Energia solar é coisa de rico?
Com todas as vantagens que potencializam a transformação social apresentadas até aqui, por que ainda é possível dizer que, no Brasil, energia solar é vista como "coisa de rico" por tanta gente? Para Eduardo, a resposta para esse questionamento está na organização do mercado e no modelo de financiamento. Ele acredita que o ponto de virada para esta situação terá início ainda este ano.
"A geração de energia solar fotovoltaica distribuída em comunidades é, entre as energias renováveis, a que mais gera empregos. E são empregos locais e de qualidade, que pagam mais do que a média na economia. Mas, atualmente no Brasil, o modelo corrente é o de compra à vista. As pessoas precisam investir entre R$ 10 mil e R$ 20 mil para recuperar esse investimento futuramente. As placas solares duram entre 30 e 40 anos e você recupera o dinheiro ao deixar de pagar a distribuidora mensalmente, mas esse ainda é um modelo complicado", diz.
O jovem especialista crê que a solução é adaptar o modelo de pagamentos mensais vivenciado pelo estado da Califórnia, nos Estados Unidos, que estudou quando escrevia seu trabalho de conclusão de curso.
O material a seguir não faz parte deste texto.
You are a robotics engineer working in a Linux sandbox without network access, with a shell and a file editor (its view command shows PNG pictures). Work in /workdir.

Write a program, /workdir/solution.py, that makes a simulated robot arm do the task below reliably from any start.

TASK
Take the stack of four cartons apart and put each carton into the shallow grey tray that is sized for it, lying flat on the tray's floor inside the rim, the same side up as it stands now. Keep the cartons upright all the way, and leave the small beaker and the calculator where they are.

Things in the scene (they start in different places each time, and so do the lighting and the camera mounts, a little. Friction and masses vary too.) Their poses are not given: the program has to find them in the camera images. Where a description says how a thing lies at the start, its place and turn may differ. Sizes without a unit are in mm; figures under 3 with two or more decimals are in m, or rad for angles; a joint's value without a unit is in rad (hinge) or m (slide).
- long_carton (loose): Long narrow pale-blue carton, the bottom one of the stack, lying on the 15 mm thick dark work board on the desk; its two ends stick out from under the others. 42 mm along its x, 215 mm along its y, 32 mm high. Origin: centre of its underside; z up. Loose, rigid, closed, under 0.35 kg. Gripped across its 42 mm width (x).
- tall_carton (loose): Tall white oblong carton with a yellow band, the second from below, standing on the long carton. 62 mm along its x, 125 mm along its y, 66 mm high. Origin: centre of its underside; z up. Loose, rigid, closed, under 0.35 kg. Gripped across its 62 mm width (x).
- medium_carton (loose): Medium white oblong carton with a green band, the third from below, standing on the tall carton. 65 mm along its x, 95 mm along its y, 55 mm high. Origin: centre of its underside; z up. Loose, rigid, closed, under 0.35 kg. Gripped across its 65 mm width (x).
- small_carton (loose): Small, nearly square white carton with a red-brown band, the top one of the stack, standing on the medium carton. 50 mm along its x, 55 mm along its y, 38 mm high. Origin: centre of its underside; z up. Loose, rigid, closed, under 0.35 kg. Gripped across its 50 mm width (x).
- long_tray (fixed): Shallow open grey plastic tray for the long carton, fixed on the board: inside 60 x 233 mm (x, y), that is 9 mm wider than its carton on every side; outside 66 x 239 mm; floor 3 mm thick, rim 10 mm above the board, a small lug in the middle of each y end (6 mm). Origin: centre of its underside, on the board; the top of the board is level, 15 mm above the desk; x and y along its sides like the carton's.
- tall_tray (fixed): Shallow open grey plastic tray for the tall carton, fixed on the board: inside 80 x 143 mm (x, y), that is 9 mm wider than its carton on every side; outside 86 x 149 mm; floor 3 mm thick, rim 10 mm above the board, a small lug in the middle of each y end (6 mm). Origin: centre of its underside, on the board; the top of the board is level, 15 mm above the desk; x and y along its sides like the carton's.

Neste formato, a empresa instala as placas sem os pesados custos imediatos, mantém a propriedade destas e cobra do morador um valor significativamente inferior ao pago para as distribuidoras de energia. O residente tem retorno financeiro imediato e a empresa garante ganho recorrente por até 30 anos.
"Acredito que uma adaptação desse modelo é o caminho para a democratização da energia solar no Brasil. A ideia é reunir um grupo de pessoas para usufruir da energia produzida em um lugar só, no caso, o telhado da associação de moradores da Babilônia. Com essas placas, será gerada energia para 30 famílias. Cada uma dessas famílias vai pagar um valor reduzido pelo consumo e outra parte para um fundo comunitário, que é gerido pelos próprios moradores. Esse recurso será usado para remunerar os trabalhadores locais que fazem instalação e manutenção das placas, além da instalação de mais placas", esclarece.
Singular porque plural
Eduardo nasceu e sempre morou na zona sul do Rio de Janeiro, nos bairros Lagoa e Jardim Botânico. Declara-se apaixonado pela capital carioca, é torcedor do Flamengo e cita de Milton Santos (geógrafo brasileiro conhecido internacionalmente por expandir as fronteiras da sua formação em direção à análise sociológica) ao lema do seu local de formação, o Instituto de Economia da UFRJ: singular porque plural (que, por sua vez, remete a um texto do jornalista Zuenir Ventura).
"Eu acredito muito no potencial do Rio de Janeiro. A região metropolitana do Rio é a mais vantajosa do Brasil para fazer a instalação de energia solar, por exemplo. Pelos altos custos da distribuição tradicional de energia elétrica e pelos altos níveis de insolação. O Rio poderia estar em outro patamar, tem potencial para assumir o protagonismo no mundo nessa discussão de mudanças climáticas e da agenda de desenvolvimento sustentável."
A visão da cidade [do Rio] como protagonista global tem sido negligenciada nos últimos anos. Podemos ser destaque em energia solar e sustentabilidade, temos todos os recursos naturais, humanos e intelectuais para isso. As oportunidades vêm do território
Eduardo Ávila, economista
Vale concluir esse texto expandindo a citação do lema ostentado pela faculdade que formou Eduardo Avila. Como dito anteriormente, a frase remete a um texto de Zuenir Ventura, célebre jornalista mineiro que também estudou na UFRJ e virou questão de vestibular: "Toda noite dá vontade de dizer: 'esse é o verdadeiro Brasil'. Mas talvez seja mesmo ocioso procurar o país numa só pessoa e num só lugar. Ele é esse e aquele, não esse ou aquele. O que tem de melhor é a variedade. Ele é especial por ser diverso, é singular porque plural."